For cell lysate, LPA and LPC levels were measured by ELISA kit (Cloud-Clone, CEK623Ge and CEK621Ge) according to the manufacturer’s instructions. For tissues used in lipidomics and LPA analyses, frozen liver tissues were crushed and transferred into glass tubes, followed by adding water to make a final concentration of 200 mg/mL. Tissue powders were homogenized using a Brinkmann POLYTRON PT 10/35 Homogenizer and 50 μL sample was transferred into 450 μL methanol. After vortexing and centrifugation (10,000 × g, 10 min, 4 °C), 200 μL of the supernatant was used for high-performance liquid chromatography mass spectrometry (HPLC/MS) analysis. Mass analyses were performed using the API-4000 mass spectrometer (Applied Biosystems/MDS SCIEX, Forster City, CA) with the Analyst data acquisition system. Negative ion MRM mode was used for the quantitative analysis of LPAs.

Separation of cell subcellular fractions

Nuclear and cytoplasmic protein was separated by using Nuclear and Cytoplasmic Protein Extraction Kit (Beyotime, P0027) according to the manufacturer’s instructions. The cytoplasmic extract and nuclear extract were used for western blot analysis. The Isolation of the endoplasmic reticulum (ER) from cultured cells was performed by using the ER Isolation Kit (Sigma, ER0100) accordingly to the manufacturer’s instructions. Briefly, the post mitochondrial fraction (PMF) was obtained according to the procedure. Then PMF was precipitated with calcium chloride to isolate rough ER (RER) enriched microsomes according to the procedure Option 1. All procedures were performed at 4 °C.

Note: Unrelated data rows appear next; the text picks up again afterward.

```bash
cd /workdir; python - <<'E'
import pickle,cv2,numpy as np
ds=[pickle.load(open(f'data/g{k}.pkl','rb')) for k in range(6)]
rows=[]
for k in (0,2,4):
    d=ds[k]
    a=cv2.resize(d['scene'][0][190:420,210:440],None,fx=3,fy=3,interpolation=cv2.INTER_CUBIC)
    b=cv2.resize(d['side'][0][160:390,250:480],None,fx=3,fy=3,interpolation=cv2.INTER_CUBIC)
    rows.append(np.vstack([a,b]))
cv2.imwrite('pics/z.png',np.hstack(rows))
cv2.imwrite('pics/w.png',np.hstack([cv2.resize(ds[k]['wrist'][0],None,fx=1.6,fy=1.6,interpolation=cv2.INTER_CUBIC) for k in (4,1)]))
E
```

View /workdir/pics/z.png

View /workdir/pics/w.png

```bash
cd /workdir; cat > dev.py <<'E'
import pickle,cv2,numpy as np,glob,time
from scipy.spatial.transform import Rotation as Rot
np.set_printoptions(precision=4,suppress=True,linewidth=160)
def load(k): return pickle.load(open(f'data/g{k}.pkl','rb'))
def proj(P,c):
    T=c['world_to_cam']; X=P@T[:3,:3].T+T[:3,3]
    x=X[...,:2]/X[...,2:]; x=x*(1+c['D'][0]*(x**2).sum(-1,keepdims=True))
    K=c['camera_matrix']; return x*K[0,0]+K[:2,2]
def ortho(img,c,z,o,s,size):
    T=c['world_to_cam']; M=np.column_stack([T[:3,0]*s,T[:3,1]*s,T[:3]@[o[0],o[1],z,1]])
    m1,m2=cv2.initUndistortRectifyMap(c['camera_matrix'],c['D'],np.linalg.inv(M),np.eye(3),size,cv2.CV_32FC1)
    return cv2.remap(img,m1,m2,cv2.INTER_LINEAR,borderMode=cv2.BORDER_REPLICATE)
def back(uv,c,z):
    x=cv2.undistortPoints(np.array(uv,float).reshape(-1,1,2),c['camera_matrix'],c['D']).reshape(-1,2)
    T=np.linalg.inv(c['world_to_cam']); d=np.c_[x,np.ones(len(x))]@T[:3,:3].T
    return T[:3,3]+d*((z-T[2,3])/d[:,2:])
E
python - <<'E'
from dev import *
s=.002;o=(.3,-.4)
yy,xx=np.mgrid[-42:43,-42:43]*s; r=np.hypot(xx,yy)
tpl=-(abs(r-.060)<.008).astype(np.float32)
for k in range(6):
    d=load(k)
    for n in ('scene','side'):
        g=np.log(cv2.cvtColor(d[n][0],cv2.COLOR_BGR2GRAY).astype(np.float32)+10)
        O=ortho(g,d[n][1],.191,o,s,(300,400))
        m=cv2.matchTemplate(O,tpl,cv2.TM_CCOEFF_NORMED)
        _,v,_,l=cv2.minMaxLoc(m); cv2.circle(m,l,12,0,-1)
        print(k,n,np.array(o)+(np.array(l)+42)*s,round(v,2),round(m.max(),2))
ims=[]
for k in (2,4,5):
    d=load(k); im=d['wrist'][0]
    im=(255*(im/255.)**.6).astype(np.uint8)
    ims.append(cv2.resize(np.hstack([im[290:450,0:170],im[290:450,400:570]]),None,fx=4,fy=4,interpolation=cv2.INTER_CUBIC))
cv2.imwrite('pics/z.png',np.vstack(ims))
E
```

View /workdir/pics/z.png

Transmission electron microscopy

Cells were collected and fixed with 2.5% (vol/vol) glutaraldehyde with phosphate buffer (PB) (0.1 M, pH 7.4), washed four times in PB. Then cells were postfixed with 1% (wt/vol) osmium tetroxide in PB for 2 h at 4 °C, dehydrated through a graded ethanol series (30, 50, 70, 80, 90, 100%, 100%, 7 min each) into pure acetone (2 × 10 min). Samples were infiltrated in a graded mixtures (3:1, 1:1, 1:3) of acetone and SPI-PON812 resin (16.2 g SPI-PON812, 10 g DDSA, and 8.9 g NMA), then pure resin was changed. Finally, cells were embedded in pure resin with 1.5% BDMA and polymerized for 12 h at 45 °C, 48 h at 60 °C. The ultrathin sections (70 nm thick) were sectioned with microtome (Leica EM UC6), double-stained by uranyl acetate and lead citrate, and examined by a transmission electron microscope (FEI Tecnai Spirit120kV).

Statistics

Unless otherwise indicated, data are presented as mean ± SEM of three independent experiments. Sample sizes were chosen to satisfy statistical power based on previous experience and knowledge. For animal studies, we performed power analyses using a web-based tool at www.biomath.info. Blinding in in vivo experiments was not done during experimentation, but the labels were covered during data analysis. GraphPad Prism 5 was used for data analysis. The independent Student’s t-test was used to test the significance of differences between two selected groups. The protein levels in the HCCs and the matched non-tumor tissues were compared using nonparametric Wilcoxon’s matched pairs test. The correlation between protein expressions was analyzed using Pearson’s test. A two-tailed p-value< 0.05 was considered statistically significant. The Cox univariate proportional hazards regression model was used to determine the independent clinical factors based on the investigated variables. R function cox.zph was used to test the proportionality assumption. The confidence interval for each variable, p-values and hazard ratios are shown (Supplementary Tables 911).

Reporting summary

Further information on research design is available in the Nature Research Reporting Summary linked to this article.